The streets and highways of Toronto are unpretentiously multicultural, as befits a city where more than half of residents say they belong to a visible minority. Online, though, a different community is forming. The Soldiers of Odin, a movement founded in Finland in opposition to the refugees of 2015, has 13,400 Facebook Likes on its Canadian page, and branches across the country. The Proud Boys, a men’s Western chauvinist movement founded in New York City, has a significant presence in Canada. While Canada’s mainstream right remains remarkably liberal on immigration compared to its peers in the Western Anglosphere, xenophobia and Islamophobia bind many of the alt-right groups together. Indeed, it was the Canadian-based outfit Rebel Media that hired two of the most notorious right-wing commentators in Britain: Katie Hopkins and Tommy Robinson.

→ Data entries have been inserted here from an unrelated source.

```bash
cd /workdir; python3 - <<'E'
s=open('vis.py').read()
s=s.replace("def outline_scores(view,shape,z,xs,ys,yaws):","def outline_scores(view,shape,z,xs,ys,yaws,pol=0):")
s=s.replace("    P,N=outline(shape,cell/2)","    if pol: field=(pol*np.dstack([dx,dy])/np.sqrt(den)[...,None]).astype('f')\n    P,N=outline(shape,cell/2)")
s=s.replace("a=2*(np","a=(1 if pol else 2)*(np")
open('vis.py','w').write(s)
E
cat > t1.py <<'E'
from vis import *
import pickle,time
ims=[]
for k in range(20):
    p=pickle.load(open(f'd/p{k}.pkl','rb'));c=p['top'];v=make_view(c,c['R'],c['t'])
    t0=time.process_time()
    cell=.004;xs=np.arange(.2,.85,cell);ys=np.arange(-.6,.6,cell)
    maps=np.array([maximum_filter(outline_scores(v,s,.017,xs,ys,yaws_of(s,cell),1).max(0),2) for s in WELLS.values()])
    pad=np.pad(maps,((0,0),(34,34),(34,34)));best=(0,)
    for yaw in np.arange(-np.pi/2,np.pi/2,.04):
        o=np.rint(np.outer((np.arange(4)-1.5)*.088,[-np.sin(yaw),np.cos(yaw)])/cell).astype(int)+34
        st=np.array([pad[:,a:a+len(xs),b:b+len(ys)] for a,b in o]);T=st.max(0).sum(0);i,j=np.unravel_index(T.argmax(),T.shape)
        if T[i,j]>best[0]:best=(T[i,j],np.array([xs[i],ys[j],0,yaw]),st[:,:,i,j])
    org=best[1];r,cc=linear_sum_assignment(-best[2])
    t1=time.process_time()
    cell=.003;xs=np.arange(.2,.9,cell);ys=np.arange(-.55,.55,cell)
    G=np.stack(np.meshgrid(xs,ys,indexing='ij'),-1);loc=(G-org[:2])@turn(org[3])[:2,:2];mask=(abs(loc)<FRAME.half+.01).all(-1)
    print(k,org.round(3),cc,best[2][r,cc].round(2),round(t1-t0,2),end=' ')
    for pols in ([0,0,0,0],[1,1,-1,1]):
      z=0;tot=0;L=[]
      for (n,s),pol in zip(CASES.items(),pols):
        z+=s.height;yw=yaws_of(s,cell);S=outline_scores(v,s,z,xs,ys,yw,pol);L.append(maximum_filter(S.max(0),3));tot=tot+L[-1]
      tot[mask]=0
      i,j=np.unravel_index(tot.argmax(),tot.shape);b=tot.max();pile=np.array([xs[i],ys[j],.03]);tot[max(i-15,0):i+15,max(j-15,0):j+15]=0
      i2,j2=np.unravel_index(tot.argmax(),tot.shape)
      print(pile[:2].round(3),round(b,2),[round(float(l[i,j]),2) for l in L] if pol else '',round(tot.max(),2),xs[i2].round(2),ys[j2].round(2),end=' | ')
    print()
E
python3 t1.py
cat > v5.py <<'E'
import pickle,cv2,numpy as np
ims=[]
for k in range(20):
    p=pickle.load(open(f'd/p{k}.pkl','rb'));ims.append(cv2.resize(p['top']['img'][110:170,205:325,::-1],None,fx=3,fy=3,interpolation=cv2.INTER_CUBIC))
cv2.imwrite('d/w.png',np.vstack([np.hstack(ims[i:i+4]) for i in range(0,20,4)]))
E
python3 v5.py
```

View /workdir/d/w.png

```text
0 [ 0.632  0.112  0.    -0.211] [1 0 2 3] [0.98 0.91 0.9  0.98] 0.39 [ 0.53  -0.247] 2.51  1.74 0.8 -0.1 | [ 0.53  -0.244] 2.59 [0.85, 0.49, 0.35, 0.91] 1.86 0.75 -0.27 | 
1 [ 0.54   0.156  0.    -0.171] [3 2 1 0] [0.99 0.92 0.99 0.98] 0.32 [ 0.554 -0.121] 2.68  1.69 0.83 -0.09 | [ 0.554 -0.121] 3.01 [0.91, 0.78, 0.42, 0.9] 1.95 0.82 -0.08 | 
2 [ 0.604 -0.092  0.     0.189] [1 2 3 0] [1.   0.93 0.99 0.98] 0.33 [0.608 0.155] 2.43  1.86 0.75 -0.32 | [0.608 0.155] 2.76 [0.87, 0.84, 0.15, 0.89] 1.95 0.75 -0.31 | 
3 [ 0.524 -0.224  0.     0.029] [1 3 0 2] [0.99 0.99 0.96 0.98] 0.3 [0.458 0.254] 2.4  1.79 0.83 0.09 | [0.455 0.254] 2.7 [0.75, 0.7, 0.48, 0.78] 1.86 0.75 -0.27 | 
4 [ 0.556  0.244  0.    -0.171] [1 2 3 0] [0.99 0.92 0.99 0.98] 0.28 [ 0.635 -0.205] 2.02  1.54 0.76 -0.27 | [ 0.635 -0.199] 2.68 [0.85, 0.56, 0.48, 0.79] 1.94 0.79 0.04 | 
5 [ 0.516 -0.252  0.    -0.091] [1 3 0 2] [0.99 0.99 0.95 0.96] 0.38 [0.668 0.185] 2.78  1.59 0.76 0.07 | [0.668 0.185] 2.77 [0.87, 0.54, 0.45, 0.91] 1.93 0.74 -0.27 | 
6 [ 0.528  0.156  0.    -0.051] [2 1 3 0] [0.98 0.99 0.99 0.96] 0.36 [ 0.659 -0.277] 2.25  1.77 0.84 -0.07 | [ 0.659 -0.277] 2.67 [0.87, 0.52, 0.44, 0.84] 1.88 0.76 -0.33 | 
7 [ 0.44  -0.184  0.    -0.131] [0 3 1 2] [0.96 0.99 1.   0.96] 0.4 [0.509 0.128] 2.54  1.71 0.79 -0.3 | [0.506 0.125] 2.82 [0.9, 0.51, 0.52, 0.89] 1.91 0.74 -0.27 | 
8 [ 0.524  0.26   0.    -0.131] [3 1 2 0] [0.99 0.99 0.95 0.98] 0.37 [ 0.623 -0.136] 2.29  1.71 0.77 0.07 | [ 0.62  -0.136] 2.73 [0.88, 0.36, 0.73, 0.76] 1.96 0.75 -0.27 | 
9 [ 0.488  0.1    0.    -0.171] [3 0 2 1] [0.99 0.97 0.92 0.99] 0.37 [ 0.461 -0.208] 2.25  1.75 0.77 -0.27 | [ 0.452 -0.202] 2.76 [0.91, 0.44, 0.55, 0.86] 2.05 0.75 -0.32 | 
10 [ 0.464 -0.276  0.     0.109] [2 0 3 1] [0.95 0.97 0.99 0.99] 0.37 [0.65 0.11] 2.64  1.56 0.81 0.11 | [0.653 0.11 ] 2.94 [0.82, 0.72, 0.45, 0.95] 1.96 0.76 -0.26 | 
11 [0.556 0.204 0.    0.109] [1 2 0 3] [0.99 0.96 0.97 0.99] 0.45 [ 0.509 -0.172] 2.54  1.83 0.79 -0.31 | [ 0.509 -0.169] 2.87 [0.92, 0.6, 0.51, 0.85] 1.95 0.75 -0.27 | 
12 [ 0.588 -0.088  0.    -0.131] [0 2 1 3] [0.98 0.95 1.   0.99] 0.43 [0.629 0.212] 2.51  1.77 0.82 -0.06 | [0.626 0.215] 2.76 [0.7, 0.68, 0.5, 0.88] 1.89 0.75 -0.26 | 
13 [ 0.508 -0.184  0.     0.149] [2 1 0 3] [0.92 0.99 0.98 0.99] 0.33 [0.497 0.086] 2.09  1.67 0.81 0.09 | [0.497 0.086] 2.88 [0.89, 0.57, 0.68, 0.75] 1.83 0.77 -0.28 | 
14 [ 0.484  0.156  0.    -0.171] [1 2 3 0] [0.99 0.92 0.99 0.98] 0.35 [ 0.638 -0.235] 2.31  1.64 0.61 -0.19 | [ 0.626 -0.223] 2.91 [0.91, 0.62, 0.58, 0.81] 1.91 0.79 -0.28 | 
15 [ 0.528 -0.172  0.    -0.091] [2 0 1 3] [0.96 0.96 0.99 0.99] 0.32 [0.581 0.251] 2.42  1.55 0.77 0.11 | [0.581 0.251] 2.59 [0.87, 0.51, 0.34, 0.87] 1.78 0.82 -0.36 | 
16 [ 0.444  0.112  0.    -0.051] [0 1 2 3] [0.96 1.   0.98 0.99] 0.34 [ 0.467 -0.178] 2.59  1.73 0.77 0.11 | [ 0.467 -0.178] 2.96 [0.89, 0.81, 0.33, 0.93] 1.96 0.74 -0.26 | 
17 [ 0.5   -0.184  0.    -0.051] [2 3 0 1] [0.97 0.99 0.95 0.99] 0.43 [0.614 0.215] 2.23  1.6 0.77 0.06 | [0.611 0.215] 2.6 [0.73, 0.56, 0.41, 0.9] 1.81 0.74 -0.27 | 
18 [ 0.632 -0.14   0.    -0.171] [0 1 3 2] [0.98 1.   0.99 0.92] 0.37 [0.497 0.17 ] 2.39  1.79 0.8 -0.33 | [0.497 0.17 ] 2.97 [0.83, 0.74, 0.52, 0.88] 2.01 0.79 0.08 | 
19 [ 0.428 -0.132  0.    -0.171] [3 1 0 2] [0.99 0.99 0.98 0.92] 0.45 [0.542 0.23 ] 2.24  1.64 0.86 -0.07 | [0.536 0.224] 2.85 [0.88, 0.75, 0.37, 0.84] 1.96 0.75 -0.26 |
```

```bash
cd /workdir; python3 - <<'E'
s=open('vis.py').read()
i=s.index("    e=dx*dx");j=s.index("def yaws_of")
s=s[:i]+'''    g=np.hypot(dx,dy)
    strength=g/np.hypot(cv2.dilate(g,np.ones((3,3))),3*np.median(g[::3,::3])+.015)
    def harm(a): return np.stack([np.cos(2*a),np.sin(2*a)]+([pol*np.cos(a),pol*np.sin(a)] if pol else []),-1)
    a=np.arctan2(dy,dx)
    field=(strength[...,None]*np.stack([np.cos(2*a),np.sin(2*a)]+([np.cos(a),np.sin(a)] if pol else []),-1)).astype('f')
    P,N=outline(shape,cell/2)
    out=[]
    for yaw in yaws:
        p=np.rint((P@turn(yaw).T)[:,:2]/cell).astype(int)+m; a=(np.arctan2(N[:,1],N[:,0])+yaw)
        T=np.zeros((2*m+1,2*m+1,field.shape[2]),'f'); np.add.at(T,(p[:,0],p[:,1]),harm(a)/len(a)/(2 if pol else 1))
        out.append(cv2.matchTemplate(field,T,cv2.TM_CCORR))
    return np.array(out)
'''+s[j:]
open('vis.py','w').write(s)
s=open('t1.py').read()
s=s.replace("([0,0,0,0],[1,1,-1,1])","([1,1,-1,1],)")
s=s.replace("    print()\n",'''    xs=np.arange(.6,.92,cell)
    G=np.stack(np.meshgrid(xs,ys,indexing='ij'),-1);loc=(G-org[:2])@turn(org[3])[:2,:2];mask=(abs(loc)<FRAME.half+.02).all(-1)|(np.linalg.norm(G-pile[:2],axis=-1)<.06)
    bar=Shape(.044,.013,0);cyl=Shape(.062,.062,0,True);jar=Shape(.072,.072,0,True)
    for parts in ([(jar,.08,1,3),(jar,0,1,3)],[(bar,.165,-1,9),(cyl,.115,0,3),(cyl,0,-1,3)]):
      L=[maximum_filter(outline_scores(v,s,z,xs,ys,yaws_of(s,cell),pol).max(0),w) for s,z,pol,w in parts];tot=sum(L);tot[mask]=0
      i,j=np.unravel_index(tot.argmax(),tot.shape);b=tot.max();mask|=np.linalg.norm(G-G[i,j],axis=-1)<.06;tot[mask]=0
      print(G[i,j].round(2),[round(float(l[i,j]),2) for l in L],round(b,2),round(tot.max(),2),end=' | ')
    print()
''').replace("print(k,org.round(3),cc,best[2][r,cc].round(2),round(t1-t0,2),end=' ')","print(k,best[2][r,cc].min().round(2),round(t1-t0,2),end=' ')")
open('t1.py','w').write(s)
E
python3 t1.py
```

In alt-right groups, anti-immigration and white or Western supremacist feeling is often blurred with misogyny, and here, too, Canada has form. In the 1989 Montreal massacre, a gunman killed 14 students, shouting: “I hate feminists”. According to Justin Trudeau’s biographer, Alan Hustak, it was after this event that the future prime minister first became active in the feminist movement. In April 2018, nearly three decades later, a van driver mounted a pavement in Toronto and killed 10 people. The accused driver was heard to praise Elliot Rodger, who killed six people in 2014. Both belonged to the online community of “incels”, men who have translated their unwanted virginity into a hatred of women.

The Toronto killings made headlines around the world – not least because of Canada’s image as a peaceful and amiable nation. One month on, it is nearby Mississauga’s turn in the news. A modern city of condominiums and suburbs with a large South Asian population, Mississauga embodies the dreams of the hard-working “New Canadian”. This week, a home-made bomb exploded at one of the city’s many Indian restaurants, injuring 15. Although the motives of the attackers remain unclear, many have interpreted it as a deliberate attempt to terrorise the Indian-Canadian community.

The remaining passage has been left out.